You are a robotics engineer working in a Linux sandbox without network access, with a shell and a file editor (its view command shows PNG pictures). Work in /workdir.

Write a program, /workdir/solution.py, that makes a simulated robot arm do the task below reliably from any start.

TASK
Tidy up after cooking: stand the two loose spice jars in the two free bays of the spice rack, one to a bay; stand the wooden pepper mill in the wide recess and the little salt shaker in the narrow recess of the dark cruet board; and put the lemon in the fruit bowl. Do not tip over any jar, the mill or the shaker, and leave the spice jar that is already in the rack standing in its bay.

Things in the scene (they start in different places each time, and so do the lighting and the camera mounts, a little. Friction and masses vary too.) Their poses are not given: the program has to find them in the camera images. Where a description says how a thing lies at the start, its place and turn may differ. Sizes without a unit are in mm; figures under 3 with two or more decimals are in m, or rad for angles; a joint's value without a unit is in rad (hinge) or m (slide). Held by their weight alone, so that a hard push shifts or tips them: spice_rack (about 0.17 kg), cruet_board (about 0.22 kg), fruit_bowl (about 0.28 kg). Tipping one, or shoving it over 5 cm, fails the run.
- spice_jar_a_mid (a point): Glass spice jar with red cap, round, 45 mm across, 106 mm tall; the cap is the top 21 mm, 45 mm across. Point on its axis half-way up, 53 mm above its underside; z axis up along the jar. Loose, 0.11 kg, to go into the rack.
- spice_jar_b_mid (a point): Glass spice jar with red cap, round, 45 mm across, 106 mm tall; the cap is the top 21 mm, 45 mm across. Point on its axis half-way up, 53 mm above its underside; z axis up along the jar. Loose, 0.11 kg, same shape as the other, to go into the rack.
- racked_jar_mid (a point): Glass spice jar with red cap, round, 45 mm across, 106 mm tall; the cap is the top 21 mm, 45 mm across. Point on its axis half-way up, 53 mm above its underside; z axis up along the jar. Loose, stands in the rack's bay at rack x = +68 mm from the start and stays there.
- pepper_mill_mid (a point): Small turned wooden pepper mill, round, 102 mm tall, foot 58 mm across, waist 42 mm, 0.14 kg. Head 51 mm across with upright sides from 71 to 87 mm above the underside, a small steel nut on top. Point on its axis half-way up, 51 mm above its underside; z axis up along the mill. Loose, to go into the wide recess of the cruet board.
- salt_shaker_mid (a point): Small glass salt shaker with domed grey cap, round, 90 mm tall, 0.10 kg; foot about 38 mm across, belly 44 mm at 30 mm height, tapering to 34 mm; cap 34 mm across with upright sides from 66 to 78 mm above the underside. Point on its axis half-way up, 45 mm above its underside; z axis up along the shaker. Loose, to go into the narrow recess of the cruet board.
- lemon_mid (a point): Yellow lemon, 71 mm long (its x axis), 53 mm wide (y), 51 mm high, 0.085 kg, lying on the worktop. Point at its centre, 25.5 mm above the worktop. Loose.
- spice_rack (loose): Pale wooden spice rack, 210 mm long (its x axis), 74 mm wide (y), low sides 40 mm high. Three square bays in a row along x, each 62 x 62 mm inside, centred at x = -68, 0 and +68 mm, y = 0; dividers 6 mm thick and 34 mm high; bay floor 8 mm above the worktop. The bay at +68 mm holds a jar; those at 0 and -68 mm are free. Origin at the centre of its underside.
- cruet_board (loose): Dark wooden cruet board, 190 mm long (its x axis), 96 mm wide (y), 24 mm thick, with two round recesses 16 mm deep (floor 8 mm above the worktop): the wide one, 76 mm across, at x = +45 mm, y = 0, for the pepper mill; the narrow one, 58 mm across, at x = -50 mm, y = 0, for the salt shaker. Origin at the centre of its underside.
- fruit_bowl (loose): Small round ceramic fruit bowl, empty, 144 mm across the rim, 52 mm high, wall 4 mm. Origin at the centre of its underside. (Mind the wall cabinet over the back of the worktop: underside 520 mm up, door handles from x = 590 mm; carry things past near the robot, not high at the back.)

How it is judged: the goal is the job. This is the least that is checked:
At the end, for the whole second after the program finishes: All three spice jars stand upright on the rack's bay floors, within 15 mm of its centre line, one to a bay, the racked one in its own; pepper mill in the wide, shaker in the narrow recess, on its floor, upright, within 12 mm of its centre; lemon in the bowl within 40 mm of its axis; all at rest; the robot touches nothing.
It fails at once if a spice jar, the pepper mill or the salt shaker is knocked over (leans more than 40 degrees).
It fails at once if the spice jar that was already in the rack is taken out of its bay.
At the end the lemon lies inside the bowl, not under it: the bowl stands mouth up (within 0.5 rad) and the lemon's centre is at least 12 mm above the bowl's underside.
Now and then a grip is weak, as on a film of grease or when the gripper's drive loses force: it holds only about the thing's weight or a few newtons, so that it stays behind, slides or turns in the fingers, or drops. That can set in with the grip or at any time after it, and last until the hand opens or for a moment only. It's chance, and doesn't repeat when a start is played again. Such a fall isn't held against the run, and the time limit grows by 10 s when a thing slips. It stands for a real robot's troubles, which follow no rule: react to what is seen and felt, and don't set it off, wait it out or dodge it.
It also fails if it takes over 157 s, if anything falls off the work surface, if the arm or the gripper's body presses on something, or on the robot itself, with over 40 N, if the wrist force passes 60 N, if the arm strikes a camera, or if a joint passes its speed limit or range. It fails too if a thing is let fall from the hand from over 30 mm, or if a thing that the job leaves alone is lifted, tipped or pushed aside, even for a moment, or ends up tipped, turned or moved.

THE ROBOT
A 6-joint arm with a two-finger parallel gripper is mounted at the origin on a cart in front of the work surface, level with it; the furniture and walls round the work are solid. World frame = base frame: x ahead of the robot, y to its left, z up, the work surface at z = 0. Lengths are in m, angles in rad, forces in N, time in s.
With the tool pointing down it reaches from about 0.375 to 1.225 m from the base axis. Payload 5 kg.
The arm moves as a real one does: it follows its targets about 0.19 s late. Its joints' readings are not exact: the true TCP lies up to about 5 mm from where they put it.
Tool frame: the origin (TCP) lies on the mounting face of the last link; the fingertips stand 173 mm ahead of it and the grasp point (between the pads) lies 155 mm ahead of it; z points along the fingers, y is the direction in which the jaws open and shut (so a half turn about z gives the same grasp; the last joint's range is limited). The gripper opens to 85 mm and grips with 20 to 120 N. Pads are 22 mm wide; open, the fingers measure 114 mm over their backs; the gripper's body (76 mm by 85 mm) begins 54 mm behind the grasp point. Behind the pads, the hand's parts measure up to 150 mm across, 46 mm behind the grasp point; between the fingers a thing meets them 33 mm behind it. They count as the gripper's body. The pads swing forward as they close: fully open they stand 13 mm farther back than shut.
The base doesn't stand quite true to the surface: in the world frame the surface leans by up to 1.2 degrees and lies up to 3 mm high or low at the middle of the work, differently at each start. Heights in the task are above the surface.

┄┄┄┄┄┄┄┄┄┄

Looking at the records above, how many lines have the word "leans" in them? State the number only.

2